3) Accountants: professional accountants may have a professional code of ethics which requires them to be honest, transparent, and accountable in their practices.

4) Teachers: Teachers may also adopt professional codes of conduct to guide their behaviors and relationships with students, including the values of impartiality, integrity and equity.

5) Business Code of Ethics: they spell out the ethical principles that guide managers and employees in their actions, including confidentiality and caring about the needs of customers.

Examples of Ethical Principles

Professional Code of Ethics can have any of the following ethical principles and values:

1) Honesty: being truthful and avoiding deceit or misrepresentation of information.

2) Trustworthiness: ability to build relationships based on trust

3) Loyalty: remaining loyal to your organization

4) Respect: you should respect the rights, views and dignity of other people

5) Doing good and avoiding harm to other people at all times

6) Accountability: being responsible and providing the right information

7) Justice and Fairness: you should be fair and impartial in all your dealings

8) Law abiding: respect the law in everything you do.

9) Responsibility: performing your duties as expected of you

10) Discipline – follow the rules and uphold high moral character.

The Advantages of Professional Code of Ethics

Professional codes of ethics are not always necessary, but companies voluntarily choose to adopt them in order to give themselves an identity and create values that best represent their business practices. Every organization creates a unique code of ethics that focuses on their areas of interest depending on their industry and position in the market.

There are several benefits of professional codes of conduct, including:

1) Enhancing compliance with legal and best business practices

2) Boosting sales through increased customer satisfaction. Customers often value organizations that have good ethics.

3) It promotes organizational culture by spelling out core values and beliefs of the organization

4) Creates a clear vision and mission for the organization

5) Builds good reputation and public image for the organization

6) Promotes cooperation and good working relationships among employees in the workplace

7) Enhances loyalty and commitment of employees and managers to the organization

8) It builds positive relations, moral behaviors and environment of trust

9) Attracts the most talented and qualified employees

10) Enhances professional growth and development of employees

Differences between a Code of Ethics and a Code of Conduct

A professional code of ethics and a code of conduct are always viewed and used interchangeably; rightly so because they both guide behavior among a group of professionals. However, there are specific details that differentiate a code of ethics from a code of conduct.

Generally, professional codes of ethics have a wider scope than codes of conduct. The former covers broader areas of business practice, while the latter focuses on narrow and small business areas.

A code of ethics guides behavior by providing a set of principles and values; but the code of conduct identifies the specific actions that are acceptable in given situations.

For example, a professional code of ethics may specify that employees should be honest in their dealings with employees. A professional code of conduct will suggest that employees should not provide misleading information about the products they are selling when communicating with customers.
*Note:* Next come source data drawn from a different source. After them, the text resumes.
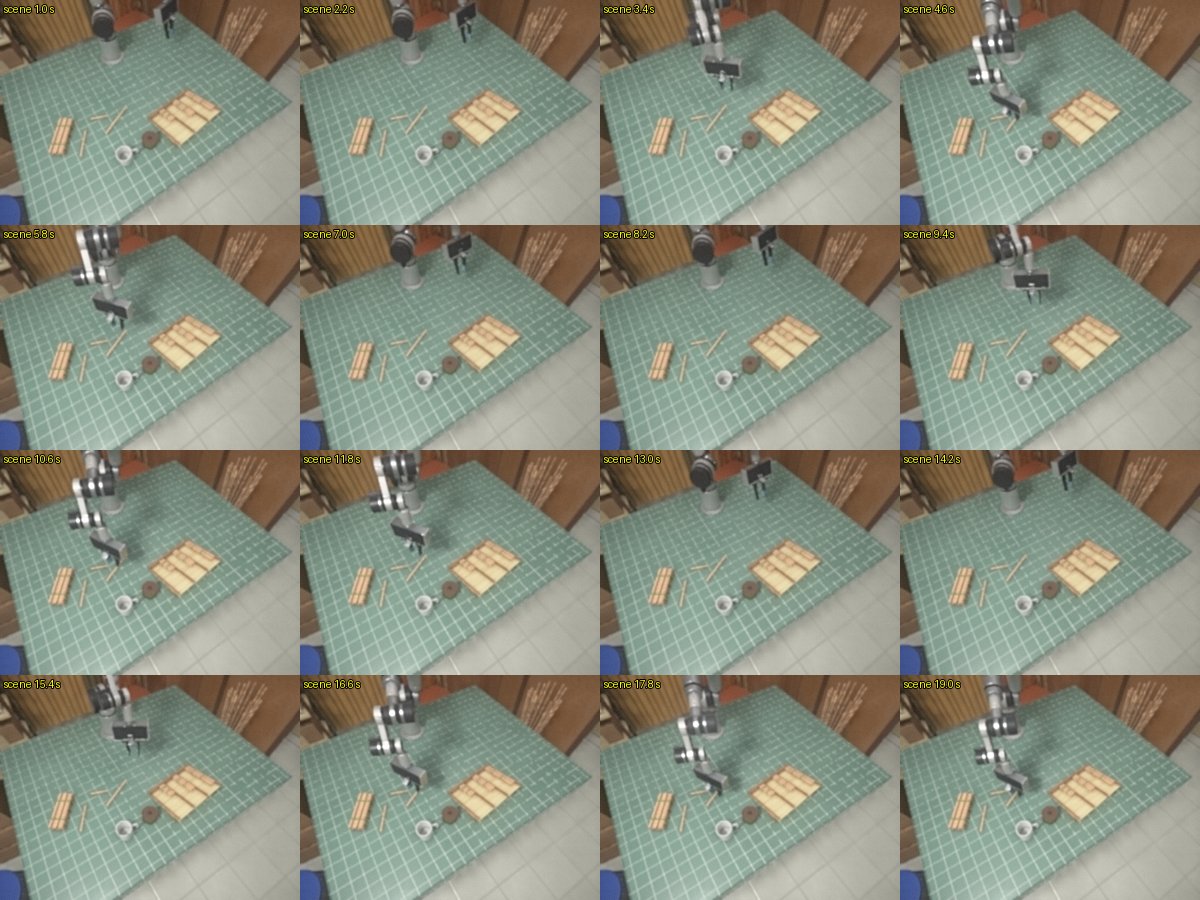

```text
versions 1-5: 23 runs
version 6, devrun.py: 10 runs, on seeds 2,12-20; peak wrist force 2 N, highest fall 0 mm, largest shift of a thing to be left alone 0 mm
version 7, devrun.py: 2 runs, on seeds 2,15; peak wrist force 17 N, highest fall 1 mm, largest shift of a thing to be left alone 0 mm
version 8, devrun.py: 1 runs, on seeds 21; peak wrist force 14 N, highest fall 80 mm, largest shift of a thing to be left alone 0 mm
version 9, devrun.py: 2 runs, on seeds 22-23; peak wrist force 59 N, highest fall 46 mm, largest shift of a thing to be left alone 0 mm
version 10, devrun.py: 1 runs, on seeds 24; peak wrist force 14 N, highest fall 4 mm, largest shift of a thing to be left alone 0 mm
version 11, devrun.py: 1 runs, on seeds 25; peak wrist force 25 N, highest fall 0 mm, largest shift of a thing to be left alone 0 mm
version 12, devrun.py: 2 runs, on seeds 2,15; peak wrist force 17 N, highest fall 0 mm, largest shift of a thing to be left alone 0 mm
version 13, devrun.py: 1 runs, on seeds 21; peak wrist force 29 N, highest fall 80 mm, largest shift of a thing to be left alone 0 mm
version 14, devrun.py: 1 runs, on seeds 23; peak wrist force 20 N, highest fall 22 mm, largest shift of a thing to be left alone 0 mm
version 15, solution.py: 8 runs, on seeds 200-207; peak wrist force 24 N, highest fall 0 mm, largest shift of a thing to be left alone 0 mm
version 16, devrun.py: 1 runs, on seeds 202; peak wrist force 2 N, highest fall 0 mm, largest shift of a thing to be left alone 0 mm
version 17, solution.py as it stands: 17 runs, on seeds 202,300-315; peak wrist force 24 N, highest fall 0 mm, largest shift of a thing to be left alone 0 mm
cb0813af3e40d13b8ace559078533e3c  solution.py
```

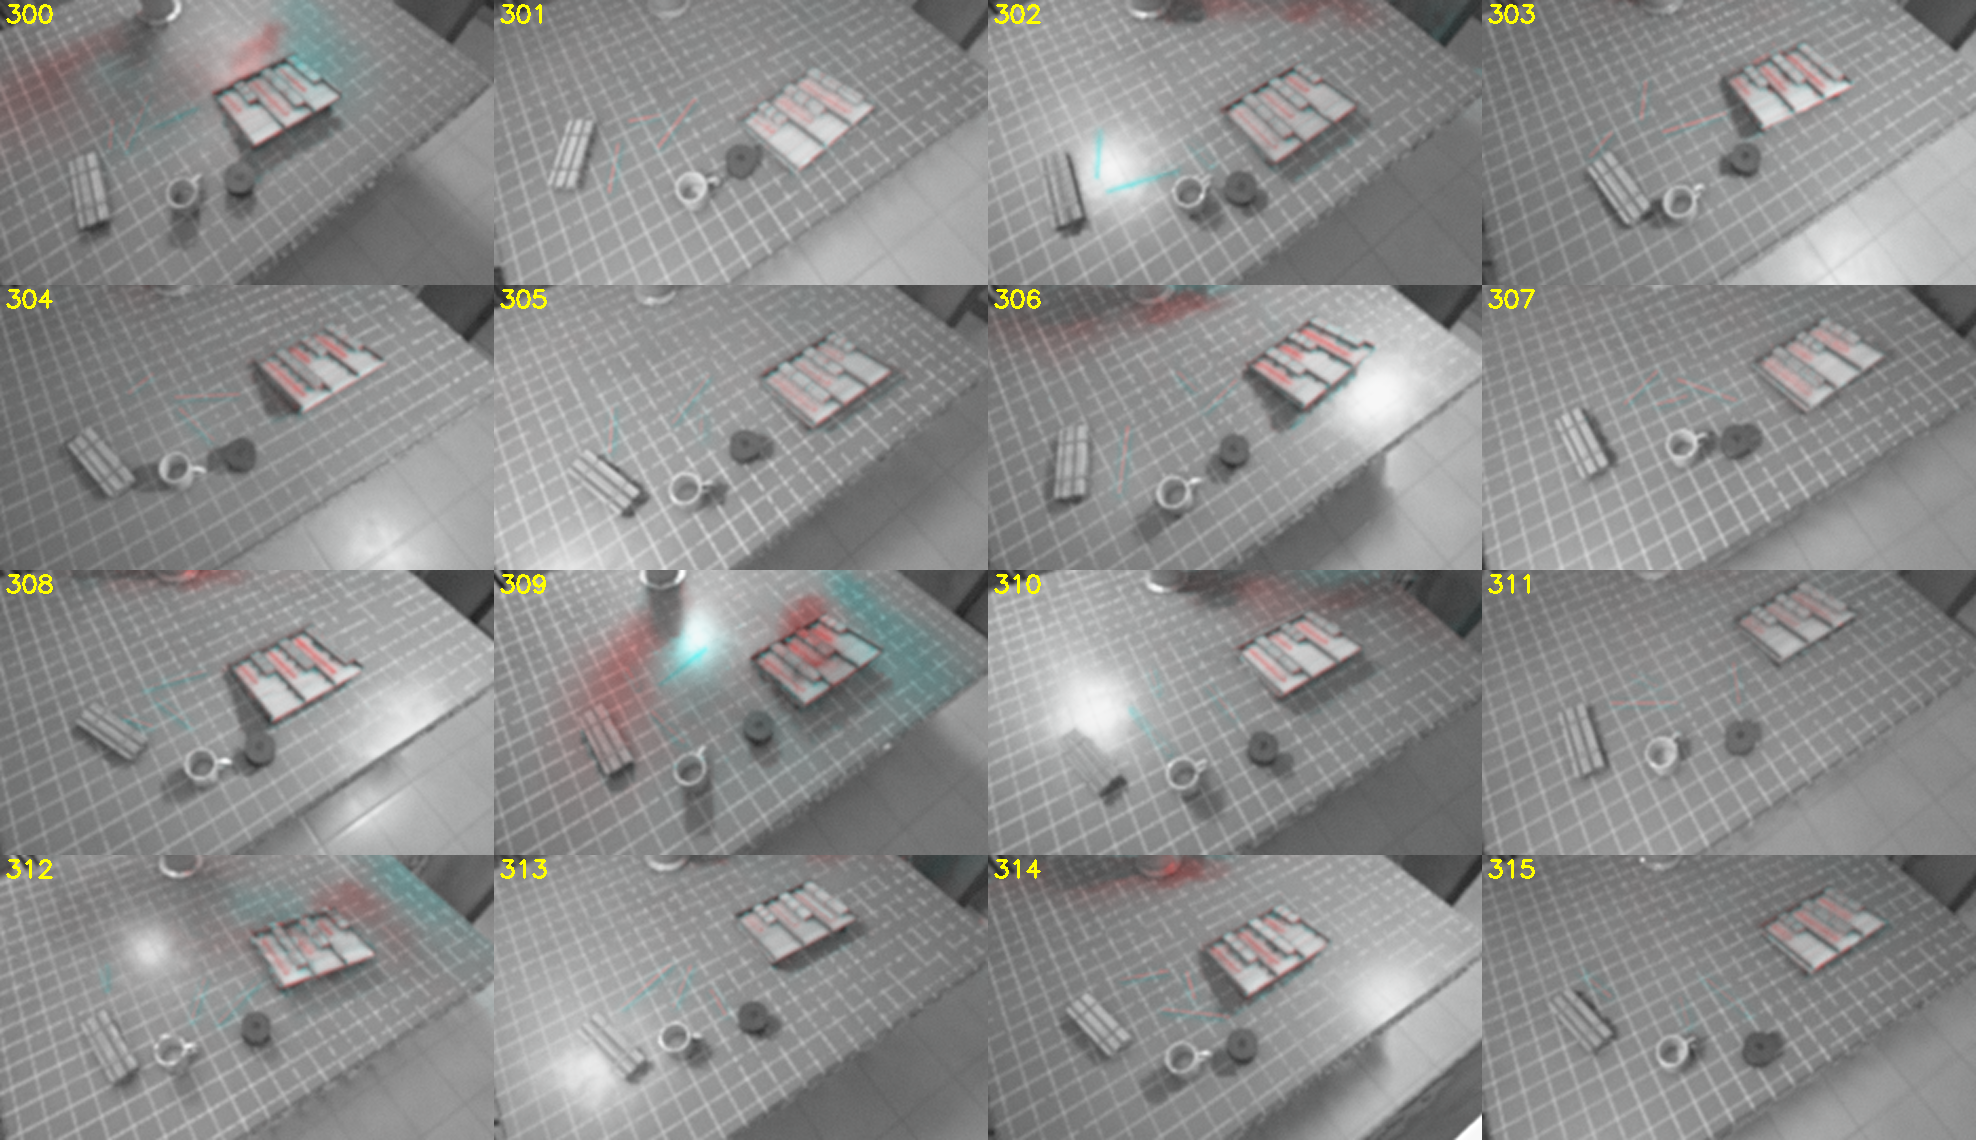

How to develop an effective professional Code of Ethics

Developing a professional code of ethics requires a well thought-out plan and procedure. You don’t just list several ethical principles or values arbitrarily to come up with a code of ethics. It is important to know the goals and objectives of your organization as well as the expectations of key stakeholders.

Here are a few steps you should take in order to create an effective professional code of ethics:

1) Set your priorities and identify your goals

2) Collect feedback from employees and other stakeholders

3) Select a Code of Ethics Committee to develop and implement the code of ethics

4) Integrate your code of ethics in all departments and communicate effectively to all employees.

5) Implement training programs for everyone to learn the code.